Изо всех наших писателей, принимавшихся за сферу большого света, один только художник сумел удержаться на высоте созерцания — Грибоедов. Его Чацкий был, есть и долго будет непонятен, — именно до тех пор, пока не пройдет окончательно в нашей литературе несчастная болезнь, которую назвал я однажды, и назвал кажется справедливо, ‘болезнью морального лакейства’. Болезнь эта выражалась в различных симптомах, но источник ее был всегда один: преувеличение призрачных явлений, обобщение частных фактов. От этой болезни был совершенно свободен Грибоедов, от этой болезни свободен Толстой, но — хотя это и странно сказать — от нее не был свободен Лермонтов.
Но этого никогда нельзя сказать об отношении пушкинском. В воспитанном по-французски, забалованном барчонке было слишком много инстинктивного сочувствия с народною жизнью и народным созерцанием. Он сам умел в Чарском посмеяться над своей великосветскостью. Русское барство в нем жило как нечто существенное, великосветскость находила на него только минутами.
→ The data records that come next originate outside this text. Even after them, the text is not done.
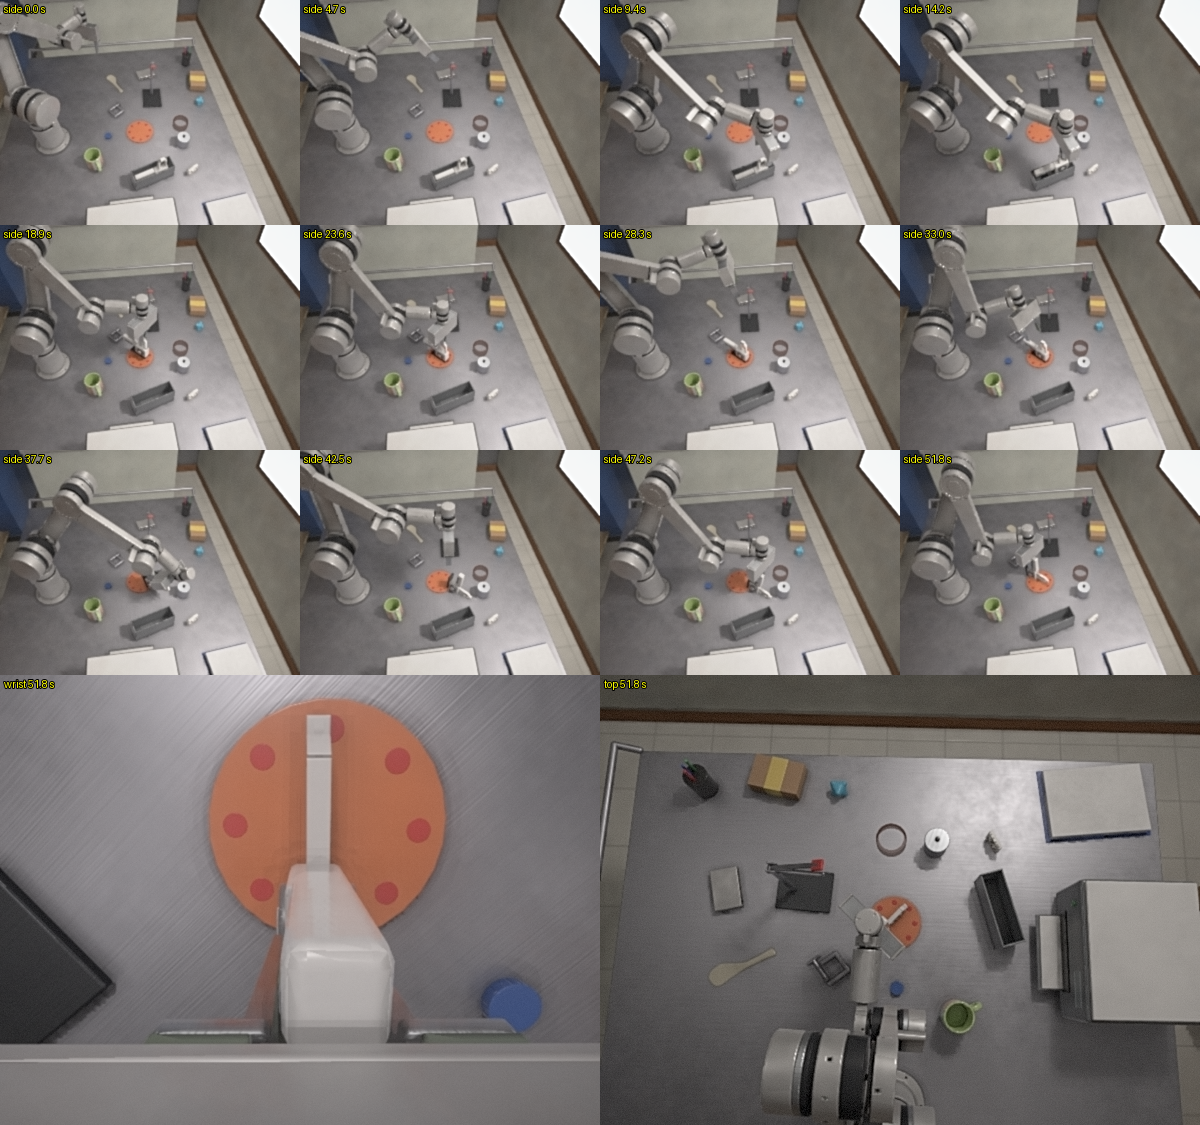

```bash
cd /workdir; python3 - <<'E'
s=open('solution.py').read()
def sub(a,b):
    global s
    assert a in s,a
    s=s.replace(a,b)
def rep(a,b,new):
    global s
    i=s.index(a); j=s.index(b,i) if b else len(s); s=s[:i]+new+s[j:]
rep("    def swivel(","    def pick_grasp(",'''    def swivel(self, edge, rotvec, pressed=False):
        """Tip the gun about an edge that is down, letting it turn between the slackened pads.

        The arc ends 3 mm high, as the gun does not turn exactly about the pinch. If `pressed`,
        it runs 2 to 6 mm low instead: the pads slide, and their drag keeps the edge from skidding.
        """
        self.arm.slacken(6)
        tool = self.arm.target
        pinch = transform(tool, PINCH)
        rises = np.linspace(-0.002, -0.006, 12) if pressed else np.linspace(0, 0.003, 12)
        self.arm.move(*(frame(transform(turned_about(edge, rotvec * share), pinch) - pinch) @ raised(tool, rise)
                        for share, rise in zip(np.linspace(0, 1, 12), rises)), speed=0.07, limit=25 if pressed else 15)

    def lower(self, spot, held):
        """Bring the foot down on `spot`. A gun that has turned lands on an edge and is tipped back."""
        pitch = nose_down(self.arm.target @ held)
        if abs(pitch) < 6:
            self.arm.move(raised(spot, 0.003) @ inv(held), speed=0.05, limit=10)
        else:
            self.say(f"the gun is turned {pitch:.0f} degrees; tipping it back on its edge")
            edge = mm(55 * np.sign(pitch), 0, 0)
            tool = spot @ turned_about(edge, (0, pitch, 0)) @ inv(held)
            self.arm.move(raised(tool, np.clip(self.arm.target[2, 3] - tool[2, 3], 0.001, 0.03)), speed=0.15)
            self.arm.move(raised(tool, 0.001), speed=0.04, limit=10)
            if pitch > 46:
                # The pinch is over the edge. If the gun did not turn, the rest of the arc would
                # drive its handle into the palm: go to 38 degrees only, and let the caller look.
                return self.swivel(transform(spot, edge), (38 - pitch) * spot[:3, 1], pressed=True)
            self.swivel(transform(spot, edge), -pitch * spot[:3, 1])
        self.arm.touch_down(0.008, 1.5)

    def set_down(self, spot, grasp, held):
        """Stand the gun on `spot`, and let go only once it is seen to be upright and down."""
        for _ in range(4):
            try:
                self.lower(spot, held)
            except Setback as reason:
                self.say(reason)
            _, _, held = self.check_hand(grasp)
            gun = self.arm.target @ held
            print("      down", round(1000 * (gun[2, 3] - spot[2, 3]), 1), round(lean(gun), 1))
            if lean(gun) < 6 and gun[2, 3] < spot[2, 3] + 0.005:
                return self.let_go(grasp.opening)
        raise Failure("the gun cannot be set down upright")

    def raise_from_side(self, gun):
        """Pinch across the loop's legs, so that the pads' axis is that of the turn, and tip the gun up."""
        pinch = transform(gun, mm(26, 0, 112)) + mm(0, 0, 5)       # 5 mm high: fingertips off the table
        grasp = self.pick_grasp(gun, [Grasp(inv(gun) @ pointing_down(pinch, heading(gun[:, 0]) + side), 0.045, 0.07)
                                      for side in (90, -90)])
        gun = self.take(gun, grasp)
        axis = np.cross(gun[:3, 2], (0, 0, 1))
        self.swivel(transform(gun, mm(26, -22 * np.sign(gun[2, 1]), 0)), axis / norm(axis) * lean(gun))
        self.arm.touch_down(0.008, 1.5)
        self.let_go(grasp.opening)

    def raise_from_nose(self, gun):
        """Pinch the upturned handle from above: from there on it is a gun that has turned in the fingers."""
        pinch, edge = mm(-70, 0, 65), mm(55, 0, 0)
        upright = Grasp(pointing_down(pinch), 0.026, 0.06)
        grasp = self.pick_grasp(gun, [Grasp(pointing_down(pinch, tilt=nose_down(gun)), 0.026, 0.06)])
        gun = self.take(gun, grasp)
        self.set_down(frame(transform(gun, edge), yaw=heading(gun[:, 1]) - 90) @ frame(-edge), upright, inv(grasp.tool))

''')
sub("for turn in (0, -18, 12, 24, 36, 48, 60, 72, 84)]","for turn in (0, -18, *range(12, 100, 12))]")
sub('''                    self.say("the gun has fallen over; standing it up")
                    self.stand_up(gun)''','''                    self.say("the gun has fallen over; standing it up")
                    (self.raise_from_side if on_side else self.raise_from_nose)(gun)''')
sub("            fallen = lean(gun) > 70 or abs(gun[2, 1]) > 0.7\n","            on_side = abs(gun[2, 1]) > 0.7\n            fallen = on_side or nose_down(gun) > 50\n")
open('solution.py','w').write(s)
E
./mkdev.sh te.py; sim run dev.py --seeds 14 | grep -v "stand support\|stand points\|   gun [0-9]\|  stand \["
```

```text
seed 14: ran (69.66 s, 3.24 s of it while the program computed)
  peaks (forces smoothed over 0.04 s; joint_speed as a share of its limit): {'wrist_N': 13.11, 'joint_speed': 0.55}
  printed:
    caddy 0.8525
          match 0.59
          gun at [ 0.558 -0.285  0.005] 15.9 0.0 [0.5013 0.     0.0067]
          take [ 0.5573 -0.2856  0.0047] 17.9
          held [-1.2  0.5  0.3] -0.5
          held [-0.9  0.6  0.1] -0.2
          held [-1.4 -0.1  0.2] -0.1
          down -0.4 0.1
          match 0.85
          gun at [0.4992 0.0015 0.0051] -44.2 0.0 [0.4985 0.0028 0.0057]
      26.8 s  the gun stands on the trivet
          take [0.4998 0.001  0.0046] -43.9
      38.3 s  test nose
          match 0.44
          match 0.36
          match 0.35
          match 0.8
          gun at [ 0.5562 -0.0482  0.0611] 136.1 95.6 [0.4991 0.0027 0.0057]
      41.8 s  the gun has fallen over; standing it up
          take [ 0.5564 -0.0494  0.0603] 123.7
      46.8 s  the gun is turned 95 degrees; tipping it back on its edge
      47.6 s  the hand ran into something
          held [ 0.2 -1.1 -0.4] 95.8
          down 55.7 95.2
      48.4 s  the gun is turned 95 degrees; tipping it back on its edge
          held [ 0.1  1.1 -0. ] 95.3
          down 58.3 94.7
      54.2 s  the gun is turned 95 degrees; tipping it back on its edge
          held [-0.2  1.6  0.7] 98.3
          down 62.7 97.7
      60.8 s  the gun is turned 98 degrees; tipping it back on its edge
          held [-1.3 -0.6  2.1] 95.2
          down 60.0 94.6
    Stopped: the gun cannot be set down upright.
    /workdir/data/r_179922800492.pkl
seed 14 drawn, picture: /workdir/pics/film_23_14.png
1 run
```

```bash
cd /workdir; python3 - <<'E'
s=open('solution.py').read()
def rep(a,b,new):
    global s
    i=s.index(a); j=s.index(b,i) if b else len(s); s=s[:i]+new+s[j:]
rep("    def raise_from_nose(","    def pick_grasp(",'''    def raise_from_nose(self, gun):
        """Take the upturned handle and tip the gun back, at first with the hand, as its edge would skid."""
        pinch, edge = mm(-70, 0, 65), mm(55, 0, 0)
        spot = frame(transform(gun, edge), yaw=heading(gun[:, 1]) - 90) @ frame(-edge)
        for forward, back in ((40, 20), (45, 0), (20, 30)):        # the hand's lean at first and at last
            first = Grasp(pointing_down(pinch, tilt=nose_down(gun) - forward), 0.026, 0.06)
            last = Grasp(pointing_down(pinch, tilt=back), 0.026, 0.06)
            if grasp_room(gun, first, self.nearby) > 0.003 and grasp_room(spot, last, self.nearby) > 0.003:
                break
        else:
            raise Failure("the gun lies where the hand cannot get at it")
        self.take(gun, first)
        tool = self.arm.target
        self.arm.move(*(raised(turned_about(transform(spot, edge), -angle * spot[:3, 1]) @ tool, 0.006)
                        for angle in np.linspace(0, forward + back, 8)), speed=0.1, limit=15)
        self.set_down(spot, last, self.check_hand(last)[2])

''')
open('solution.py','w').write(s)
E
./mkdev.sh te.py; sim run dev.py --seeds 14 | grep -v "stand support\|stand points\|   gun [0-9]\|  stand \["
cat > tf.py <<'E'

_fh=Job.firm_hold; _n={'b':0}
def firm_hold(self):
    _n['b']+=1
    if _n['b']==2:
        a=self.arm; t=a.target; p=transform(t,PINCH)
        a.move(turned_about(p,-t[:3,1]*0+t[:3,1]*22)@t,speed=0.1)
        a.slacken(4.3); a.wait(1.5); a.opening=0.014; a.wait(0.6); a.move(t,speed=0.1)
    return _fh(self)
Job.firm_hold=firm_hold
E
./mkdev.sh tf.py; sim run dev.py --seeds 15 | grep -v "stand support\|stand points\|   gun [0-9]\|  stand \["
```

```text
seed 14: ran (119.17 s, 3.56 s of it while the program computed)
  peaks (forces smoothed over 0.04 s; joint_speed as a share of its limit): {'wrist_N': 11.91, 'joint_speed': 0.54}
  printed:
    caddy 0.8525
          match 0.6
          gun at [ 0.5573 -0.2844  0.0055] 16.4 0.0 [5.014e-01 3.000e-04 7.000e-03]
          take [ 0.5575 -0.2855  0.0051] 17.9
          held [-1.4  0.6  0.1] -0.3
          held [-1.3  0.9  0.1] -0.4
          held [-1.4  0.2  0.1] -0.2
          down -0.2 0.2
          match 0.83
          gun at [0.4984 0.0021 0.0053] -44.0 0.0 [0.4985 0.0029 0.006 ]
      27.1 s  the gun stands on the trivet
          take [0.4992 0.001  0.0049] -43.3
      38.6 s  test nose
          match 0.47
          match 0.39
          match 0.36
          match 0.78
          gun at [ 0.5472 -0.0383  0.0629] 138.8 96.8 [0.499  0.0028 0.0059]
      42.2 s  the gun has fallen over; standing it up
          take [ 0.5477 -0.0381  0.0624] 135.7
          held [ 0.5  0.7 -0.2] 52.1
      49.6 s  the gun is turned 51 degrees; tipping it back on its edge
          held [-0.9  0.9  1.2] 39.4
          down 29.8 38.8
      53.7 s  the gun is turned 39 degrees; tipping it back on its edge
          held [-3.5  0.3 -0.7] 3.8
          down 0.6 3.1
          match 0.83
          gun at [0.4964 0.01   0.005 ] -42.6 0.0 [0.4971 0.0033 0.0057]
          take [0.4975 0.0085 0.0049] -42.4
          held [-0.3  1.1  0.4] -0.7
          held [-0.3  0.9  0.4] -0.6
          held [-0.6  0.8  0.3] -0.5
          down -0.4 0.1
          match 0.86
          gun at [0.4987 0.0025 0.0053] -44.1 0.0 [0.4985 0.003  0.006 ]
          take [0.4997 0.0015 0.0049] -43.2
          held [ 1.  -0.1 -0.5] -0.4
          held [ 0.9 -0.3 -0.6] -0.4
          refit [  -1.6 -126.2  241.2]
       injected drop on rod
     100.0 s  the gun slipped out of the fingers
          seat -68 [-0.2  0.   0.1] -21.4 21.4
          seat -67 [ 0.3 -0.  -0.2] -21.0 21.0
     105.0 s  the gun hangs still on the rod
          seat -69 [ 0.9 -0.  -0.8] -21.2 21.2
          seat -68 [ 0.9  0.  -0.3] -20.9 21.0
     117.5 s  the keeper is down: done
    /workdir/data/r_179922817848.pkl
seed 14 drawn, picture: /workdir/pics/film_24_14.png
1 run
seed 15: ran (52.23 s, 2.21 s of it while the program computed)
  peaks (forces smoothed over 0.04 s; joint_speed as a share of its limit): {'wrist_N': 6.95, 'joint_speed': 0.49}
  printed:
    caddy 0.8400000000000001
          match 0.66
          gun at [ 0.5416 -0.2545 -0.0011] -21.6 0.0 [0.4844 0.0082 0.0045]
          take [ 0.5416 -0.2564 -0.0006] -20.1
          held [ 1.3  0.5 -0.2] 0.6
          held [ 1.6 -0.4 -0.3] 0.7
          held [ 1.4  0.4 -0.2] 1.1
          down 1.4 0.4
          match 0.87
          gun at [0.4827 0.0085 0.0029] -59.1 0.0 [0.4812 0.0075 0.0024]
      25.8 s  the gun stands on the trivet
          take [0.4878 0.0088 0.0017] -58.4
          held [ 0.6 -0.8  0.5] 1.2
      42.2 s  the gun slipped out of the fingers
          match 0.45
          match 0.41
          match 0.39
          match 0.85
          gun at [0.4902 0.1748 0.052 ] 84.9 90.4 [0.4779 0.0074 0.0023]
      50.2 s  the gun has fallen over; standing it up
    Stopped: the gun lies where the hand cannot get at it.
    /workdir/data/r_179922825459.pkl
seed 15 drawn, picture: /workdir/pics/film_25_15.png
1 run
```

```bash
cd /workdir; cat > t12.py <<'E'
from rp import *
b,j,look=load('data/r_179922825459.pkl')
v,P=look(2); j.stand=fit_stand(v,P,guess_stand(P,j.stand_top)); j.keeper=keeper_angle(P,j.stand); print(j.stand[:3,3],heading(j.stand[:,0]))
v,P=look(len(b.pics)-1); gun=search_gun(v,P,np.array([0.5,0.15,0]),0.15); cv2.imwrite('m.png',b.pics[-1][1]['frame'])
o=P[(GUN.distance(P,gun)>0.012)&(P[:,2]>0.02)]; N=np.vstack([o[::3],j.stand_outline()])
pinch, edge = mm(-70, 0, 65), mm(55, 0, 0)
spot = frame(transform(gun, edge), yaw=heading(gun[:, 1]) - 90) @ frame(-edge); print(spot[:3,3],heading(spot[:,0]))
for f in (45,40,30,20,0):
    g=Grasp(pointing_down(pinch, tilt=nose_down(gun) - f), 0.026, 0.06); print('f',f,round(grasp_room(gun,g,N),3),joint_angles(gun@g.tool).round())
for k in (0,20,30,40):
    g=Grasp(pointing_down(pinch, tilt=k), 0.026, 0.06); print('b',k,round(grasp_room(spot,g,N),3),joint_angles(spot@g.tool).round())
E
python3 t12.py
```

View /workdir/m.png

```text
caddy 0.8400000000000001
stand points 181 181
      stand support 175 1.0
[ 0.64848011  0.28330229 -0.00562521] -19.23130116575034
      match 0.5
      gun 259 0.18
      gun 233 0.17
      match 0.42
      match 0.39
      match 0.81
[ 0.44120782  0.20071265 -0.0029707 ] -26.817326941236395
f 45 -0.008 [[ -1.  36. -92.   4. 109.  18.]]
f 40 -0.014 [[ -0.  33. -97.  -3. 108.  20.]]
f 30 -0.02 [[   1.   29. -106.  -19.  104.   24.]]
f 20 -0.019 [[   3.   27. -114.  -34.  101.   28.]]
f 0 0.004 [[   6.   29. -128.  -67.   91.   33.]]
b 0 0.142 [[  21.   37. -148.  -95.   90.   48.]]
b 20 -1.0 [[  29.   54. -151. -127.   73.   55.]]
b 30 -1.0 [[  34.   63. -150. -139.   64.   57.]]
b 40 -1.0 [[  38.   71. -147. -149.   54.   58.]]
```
Возвышенная натура Чацкого, который ненавидит ложь, зло и тупоумие, как человек вообще, а не как условный порядочный человек, и смело обличает всякую ложь, хотя бы его и не слушали, менее сильная, но не менее честная личность героя ‘Юности’, который при встрече с кружком умных и энергичных, хотя и не порядочных, хоть даже и пьющих молодых людей вдруг сознает всю свою мелочность пред ними и в нравственном и в умственном развитии, — явления, смею сказать, более жизненные, то есть более идеальные, нежели натура господина, который из какого-то условного, натянутого взгляда на жизнь и отношения едва подает руку Максиму Максимовичу, хотя и делил с ним когда-то радость и горе. Будет уж нам подобные явления считать за живые, и пора отречься от дикого мнения, что Чацкий — Дон-Кихот. Пора нам убедиться в противном, то есть в том, что наши львы, фешенебли взяты напрокат и, собственно, не существуют как львы и фешенебли, что собственная, тщательно ими скрываемая натура их самих — и добрее и лучше той, которую берут они взаймы.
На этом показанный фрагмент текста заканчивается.